- Interactive map of Flo
- Flo Location within Vestland Flo Location within Norway
- Coordinates: 61°56′44″N 7°01′29″E﻿ / ﻿61.9456°N 7.0247°E
- Country: Norway
- Region: Western Norway
- County: Vestland
- District: Nordfjord
- Municipality: Stryn Municipality
- Elevation: 74 m (243 ft)
- Time zone: UTC+01:00 (CET)
- • Summer (DST): UTC+02:00 (CEST)
- Post Code: 6783 Stryn

= Flo, Norway =

Village in Stryn Municipality, Norway

Flo is a small village in Stryn Municipality in Vestland county, Norway. It is located on the northern shore of the lake Oppstrynsvatn, about 18 km east of the municipal center of Stryn. Directly south across the lake is the Jostedalsbreen nasjonalparksenter, a visitor center for the nearby Jostedalsbreen National Park.

==Notable people==
Flo has become famous as the ancestral home of national and international footballers, all of whom are related: The brothers Kjell Rune Flo, Jostein Flo, Tore André Flo, and Jarle Flo, all of whom grew up in nearby Stryn, as well as their cousin Håvard Flo who grew up in Flo.
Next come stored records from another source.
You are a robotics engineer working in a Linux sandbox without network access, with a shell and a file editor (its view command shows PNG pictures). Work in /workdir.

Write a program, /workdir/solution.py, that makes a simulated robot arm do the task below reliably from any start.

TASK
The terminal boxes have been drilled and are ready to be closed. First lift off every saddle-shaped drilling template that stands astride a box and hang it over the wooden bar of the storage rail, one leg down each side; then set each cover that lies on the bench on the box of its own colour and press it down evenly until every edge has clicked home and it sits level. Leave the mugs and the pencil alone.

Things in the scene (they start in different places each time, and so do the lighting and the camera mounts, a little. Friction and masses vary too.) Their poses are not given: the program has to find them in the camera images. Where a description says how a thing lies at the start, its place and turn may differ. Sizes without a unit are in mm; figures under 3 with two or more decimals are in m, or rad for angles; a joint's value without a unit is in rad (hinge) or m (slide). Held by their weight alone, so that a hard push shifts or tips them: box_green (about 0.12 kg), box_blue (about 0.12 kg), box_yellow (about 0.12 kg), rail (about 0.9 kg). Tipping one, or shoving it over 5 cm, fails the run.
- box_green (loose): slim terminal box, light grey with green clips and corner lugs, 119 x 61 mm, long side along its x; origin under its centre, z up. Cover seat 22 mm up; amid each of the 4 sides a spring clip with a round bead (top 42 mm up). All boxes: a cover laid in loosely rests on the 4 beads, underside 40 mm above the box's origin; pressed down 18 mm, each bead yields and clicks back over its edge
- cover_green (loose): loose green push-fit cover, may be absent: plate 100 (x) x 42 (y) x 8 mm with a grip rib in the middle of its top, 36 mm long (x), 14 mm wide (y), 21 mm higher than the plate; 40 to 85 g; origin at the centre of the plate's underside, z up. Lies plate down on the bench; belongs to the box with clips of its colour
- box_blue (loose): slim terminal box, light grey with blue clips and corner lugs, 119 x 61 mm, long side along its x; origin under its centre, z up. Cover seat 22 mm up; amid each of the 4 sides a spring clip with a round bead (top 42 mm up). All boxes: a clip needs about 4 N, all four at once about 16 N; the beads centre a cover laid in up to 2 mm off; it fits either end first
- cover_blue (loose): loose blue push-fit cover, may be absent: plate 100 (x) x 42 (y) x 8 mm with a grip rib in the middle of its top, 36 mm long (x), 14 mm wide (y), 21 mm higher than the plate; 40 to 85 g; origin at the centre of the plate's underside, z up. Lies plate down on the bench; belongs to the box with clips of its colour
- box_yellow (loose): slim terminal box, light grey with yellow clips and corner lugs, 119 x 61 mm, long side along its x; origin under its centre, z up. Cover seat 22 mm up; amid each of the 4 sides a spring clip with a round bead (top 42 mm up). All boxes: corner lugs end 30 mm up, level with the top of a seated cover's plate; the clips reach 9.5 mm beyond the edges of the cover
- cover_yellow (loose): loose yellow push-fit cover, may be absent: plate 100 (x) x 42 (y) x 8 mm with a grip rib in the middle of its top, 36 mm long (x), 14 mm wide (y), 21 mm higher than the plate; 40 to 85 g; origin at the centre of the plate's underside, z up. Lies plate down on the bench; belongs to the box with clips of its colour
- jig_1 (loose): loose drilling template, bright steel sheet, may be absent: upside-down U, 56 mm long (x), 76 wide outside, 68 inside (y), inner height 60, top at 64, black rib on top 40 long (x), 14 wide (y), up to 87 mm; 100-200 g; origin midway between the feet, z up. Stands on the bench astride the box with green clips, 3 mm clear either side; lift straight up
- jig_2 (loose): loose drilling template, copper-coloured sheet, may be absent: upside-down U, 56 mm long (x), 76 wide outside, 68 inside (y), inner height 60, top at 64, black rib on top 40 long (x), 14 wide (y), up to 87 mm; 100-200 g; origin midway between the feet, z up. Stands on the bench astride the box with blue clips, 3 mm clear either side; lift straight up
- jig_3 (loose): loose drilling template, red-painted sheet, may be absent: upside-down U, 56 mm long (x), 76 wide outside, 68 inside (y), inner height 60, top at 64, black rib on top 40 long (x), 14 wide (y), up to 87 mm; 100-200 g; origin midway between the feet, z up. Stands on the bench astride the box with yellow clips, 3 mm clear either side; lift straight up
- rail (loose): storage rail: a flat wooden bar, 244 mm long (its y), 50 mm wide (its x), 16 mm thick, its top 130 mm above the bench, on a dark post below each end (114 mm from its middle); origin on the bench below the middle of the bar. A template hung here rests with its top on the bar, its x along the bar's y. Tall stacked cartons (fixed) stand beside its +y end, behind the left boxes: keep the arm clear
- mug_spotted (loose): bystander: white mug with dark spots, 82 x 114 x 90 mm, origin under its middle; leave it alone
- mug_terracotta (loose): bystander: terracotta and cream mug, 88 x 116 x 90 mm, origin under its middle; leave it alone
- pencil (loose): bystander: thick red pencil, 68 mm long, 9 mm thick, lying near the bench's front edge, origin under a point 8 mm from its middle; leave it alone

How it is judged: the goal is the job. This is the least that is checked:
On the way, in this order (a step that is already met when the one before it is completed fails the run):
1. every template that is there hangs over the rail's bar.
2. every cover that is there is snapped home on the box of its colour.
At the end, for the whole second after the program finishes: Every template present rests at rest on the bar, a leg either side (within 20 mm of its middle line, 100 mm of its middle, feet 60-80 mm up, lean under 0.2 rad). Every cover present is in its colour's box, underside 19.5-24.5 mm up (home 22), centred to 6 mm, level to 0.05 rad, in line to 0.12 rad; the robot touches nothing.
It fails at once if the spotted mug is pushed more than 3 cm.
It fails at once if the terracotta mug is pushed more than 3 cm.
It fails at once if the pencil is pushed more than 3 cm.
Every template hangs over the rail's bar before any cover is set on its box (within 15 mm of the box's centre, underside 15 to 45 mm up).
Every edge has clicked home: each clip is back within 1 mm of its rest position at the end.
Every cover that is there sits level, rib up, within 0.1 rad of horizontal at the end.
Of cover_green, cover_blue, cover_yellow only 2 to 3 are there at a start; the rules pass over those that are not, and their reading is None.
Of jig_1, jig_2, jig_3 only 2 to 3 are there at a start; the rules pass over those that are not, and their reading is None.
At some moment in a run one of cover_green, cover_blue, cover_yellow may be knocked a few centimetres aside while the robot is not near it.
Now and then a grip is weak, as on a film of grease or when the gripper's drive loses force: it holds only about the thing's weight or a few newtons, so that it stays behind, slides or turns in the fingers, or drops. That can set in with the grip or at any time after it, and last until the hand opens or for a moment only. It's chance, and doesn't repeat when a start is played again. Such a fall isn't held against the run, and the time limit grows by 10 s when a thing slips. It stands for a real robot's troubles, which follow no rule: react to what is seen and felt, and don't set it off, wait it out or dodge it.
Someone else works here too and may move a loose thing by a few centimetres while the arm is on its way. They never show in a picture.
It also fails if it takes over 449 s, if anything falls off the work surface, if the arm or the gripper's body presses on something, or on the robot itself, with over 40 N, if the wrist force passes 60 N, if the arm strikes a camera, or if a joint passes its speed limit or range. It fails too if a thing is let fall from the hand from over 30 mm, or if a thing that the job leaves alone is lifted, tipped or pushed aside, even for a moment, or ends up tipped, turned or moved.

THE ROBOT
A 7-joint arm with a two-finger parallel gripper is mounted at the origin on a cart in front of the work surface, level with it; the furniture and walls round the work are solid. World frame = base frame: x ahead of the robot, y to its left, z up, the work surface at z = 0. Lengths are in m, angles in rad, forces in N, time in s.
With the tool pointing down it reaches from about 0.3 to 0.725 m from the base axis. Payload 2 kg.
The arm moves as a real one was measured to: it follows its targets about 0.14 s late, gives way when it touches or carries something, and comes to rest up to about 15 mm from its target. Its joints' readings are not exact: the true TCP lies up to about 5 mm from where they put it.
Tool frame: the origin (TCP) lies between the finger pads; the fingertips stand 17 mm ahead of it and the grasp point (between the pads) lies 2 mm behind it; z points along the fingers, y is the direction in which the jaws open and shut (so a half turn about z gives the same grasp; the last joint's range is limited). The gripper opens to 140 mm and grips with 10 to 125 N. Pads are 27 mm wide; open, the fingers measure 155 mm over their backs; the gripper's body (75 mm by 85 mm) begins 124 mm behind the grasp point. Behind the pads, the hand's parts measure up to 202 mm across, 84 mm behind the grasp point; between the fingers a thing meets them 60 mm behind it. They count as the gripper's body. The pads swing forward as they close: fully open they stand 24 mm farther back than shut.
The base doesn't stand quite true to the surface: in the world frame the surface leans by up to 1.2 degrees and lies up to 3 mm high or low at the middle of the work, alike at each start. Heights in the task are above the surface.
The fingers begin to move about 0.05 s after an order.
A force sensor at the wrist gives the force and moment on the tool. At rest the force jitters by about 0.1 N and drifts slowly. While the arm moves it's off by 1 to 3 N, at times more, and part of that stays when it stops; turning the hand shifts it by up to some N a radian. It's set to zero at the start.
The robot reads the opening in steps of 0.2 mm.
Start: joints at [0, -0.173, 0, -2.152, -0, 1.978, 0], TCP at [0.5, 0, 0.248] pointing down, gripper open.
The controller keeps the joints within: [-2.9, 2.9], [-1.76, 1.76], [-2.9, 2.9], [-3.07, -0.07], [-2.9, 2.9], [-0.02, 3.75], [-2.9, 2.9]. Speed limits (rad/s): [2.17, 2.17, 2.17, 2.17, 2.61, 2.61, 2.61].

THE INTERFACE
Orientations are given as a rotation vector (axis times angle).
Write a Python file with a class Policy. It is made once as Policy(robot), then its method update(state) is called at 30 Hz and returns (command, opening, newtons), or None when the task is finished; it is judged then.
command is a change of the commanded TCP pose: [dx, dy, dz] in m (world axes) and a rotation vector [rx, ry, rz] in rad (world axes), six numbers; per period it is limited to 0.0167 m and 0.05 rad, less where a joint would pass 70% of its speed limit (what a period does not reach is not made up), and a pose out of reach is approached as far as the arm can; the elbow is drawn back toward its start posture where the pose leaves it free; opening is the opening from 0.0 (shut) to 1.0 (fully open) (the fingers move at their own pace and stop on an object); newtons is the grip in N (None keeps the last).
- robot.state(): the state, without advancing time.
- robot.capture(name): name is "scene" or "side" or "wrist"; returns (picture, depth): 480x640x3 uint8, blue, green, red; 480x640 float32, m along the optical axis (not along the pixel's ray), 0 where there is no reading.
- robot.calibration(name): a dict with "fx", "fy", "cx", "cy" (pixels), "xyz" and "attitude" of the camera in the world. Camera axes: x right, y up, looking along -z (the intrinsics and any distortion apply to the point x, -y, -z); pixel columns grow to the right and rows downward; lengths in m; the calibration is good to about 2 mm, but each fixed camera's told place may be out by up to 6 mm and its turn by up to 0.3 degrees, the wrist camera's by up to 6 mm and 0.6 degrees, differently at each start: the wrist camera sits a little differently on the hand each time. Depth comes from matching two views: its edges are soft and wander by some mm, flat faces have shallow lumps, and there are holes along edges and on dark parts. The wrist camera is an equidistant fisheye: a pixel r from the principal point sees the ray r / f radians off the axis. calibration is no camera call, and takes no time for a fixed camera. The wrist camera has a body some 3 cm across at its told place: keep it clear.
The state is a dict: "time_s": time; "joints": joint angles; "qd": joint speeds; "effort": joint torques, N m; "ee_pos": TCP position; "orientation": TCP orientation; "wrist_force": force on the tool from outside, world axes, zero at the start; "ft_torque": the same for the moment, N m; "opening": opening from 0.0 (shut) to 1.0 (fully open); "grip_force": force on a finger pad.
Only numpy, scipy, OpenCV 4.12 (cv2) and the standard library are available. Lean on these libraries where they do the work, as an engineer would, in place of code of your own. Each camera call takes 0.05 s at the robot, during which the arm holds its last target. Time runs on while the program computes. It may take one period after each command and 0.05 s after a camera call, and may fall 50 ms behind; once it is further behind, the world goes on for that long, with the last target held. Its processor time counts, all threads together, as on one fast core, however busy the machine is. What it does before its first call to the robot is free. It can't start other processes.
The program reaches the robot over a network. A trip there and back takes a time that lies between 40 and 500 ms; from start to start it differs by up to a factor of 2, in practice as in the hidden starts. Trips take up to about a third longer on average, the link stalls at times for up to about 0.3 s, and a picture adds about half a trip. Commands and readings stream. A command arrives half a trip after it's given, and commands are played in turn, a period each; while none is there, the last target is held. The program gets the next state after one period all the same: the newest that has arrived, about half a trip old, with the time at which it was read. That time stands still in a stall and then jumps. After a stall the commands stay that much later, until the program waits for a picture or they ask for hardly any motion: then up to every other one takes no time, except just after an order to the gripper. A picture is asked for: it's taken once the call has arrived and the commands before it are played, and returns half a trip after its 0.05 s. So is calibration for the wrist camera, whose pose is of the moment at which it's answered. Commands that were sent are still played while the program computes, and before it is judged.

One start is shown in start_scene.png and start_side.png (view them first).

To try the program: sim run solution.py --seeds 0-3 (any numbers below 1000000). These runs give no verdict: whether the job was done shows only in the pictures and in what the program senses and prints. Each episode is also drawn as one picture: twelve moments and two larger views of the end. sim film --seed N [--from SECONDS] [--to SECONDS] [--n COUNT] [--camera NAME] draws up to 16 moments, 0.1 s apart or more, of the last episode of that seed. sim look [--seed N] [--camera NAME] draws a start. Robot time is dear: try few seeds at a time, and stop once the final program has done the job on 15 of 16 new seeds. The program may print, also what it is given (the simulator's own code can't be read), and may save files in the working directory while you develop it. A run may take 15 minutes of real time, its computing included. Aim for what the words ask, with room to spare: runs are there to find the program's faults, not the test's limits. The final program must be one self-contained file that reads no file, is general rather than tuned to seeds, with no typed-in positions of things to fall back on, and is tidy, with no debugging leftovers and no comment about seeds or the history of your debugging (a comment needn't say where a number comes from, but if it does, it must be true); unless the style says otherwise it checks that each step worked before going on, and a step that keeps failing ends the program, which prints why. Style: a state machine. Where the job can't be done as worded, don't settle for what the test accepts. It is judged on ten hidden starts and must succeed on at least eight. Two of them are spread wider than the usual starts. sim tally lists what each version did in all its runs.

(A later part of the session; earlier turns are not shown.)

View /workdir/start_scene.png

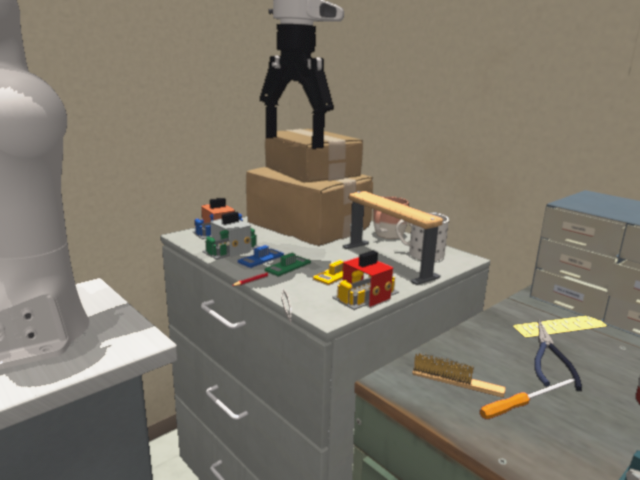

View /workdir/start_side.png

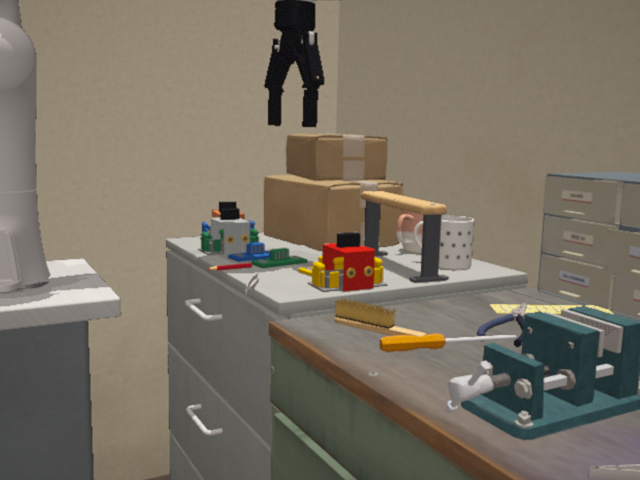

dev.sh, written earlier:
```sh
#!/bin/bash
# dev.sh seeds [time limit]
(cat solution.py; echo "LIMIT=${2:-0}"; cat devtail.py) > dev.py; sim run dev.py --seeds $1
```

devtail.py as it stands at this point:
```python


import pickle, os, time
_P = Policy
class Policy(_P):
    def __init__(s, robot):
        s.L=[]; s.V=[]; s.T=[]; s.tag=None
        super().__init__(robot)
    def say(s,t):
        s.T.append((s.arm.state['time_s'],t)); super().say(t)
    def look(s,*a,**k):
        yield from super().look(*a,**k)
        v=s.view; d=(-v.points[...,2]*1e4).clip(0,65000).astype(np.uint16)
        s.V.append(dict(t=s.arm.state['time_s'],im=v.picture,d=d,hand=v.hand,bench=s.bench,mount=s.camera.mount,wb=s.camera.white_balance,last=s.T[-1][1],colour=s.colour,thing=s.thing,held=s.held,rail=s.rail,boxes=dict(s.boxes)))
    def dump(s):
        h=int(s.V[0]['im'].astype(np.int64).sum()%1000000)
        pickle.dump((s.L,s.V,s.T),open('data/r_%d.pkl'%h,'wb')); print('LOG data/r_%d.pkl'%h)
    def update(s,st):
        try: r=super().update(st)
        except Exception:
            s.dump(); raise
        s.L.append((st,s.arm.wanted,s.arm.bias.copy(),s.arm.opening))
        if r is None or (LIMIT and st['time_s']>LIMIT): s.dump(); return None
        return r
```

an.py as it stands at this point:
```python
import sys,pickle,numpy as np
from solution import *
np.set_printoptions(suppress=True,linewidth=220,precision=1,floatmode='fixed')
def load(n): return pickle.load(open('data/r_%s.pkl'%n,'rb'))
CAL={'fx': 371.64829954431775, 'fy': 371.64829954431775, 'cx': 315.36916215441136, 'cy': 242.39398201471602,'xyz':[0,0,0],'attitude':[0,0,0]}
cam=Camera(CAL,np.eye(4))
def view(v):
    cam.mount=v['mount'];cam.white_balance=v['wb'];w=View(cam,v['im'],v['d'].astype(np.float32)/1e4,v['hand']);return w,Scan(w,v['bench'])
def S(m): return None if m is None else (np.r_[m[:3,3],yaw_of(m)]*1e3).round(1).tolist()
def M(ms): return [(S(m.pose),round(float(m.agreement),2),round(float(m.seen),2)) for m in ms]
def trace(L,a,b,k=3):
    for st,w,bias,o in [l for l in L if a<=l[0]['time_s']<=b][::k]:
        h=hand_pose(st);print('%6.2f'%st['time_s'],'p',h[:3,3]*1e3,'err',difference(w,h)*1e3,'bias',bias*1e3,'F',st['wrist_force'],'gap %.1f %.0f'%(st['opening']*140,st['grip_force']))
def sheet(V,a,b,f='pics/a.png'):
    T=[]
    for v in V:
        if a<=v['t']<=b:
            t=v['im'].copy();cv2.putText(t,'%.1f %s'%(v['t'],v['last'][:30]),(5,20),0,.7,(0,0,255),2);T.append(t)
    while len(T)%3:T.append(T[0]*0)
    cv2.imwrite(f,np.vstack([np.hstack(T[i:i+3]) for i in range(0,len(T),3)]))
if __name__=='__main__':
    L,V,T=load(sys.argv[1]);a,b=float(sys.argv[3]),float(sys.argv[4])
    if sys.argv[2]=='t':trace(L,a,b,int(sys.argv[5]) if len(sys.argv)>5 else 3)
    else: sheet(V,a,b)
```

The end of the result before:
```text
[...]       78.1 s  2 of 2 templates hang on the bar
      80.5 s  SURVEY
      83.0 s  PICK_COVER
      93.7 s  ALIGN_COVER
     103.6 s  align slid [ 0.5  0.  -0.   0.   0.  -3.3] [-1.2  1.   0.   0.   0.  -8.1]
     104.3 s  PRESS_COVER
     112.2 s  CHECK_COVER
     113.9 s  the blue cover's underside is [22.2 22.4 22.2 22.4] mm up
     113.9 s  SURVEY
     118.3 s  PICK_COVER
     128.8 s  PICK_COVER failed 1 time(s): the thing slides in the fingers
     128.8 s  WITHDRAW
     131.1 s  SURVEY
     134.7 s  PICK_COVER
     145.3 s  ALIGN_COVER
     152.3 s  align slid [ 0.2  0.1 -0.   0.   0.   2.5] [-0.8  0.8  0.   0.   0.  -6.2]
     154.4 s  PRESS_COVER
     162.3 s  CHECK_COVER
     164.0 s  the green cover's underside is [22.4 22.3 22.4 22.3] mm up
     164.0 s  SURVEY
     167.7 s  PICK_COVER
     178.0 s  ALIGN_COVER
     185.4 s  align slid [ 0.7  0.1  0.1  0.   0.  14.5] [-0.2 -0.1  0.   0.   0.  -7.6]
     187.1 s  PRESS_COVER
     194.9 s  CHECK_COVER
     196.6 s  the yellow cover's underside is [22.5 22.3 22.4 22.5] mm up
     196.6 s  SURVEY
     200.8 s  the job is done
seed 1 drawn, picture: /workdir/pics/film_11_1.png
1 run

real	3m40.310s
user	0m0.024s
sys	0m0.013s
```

In addition Kjell Rune's son Ulrik Flo and Håvard's nephew Per Egil Flo have played for Sogndal Fotball in the Tippeligaen. Per Egil Flo now plays for Slavia Prague. All in all, seven members of the Flo family have played in Tippeligaen, and four (Jostein, Håvard, Tore André and Per Egil) have played for Norway's national team.